ただ公演はしなくても、参加団体である以上、今年度のKFCが盛り上がるよう、何か少しでも尽力できればと考えています。それぞれの劇団さんがおっしゃられたことがすべてですが、ベテランの先輩方から私たちと近い世代まで、本当に幅広い劇団がそろっているので、その劇団を一緒に集めてくださったKAVCさんに、ぜひ足を運んでいただきたいです。
KAVCで上演できることが、この2年間すごく劇団のエンジンになりましたし、今も中止で落ち込んでいるわけではなく、次にどう進めていくかを話しています。KFCを楽しんでいただくその端っこで、安住の地がもがいてることも気にかけていただきますと幸いです」。
安住の地。
その補足として、ウォーリー木下から「安住の地が公演を予定していた期間に、KFCにまつわるイベントができないかと、アイディアを練っているところ」という耳寄りの情報が上がった。近々発表するとのことなので、続報を待ちたい。

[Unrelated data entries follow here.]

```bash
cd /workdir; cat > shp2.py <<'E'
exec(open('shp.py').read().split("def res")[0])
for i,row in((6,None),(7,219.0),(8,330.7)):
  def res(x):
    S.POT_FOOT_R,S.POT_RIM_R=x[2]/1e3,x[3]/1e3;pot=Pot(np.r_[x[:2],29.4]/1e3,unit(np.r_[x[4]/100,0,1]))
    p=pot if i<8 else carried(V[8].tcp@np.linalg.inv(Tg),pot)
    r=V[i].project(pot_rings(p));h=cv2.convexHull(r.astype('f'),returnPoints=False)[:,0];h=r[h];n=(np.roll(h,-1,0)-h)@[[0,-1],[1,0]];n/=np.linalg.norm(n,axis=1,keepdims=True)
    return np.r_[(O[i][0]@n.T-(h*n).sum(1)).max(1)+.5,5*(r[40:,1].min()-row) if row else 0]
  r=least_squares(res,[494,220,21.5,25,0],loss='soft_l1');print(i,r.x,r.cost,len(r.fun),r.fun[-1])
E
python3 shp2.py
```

また木下は、このコロナ禍でいろんな思いを持って参加する、今回の劇団たちに向けて、以下のようなエールを送った。
「安住の地さんは中止を決めましたが、今はこういう状態なので、演劇をする・しないというのは、それぞれの団体の自由意志で決めていかなくちゃいけないこと。この(コロナ禍の)一年半、あらゆる演劇が大中小関係なく、そういう風な嵐に見舞われています。でもその中で、きっと見つけたことがあるんじゃないか? と。
結局一年半が経っても、舞台を止めてないというか、生の演劇をやることに合意を得ている人たちなので、きっとそれなりの覚悟……というほど大げさじゃないかもしれないけど、やるぞ!って気持ちがきっとあるので、そのこと自体が強いメッセージになると思う。そこをすごく、期待しています」。
今回参加する劇団の中には、まだ関西以外での公演実績がない若手も、細く長く活動を続けてきたベテランもいる。しかしいわゆる小劇場出世すごろくに即座に乗っからなくても、地元で地道に胆力を付けていれば、何かのきっかけで世界レベルの脚光を浴びる可能性がある……ということは、ディレクターのウォーリー木下が自ら証明してくれている。
「KAVC FLAG COMPANY 2021-2022」ロゴ。
地元の小劇場演劇を観る楽しみの大きな一つは、自分と一緒に成長した、自分が誰よりも知ってると思って接していた劇団やアーティストが、世間から大きな注目を浴びて「ほら、私の審美眼は正しかった」と満足したり、その達成感を一緒に喜ぶことができるということだ。その点KFCは、かつて参加した団体のほとんどが、今も順調に人気・実力を伸ばしている、かなりの選球眼を持つ企画だと言えるだろう。できれば2~3劇団を見比べると、演劇の多様性を確認できるだけでなく、大げさなことを言えば、この不確実な世界を生きていく上での、大きな刺激までもらうことになるかもしれない。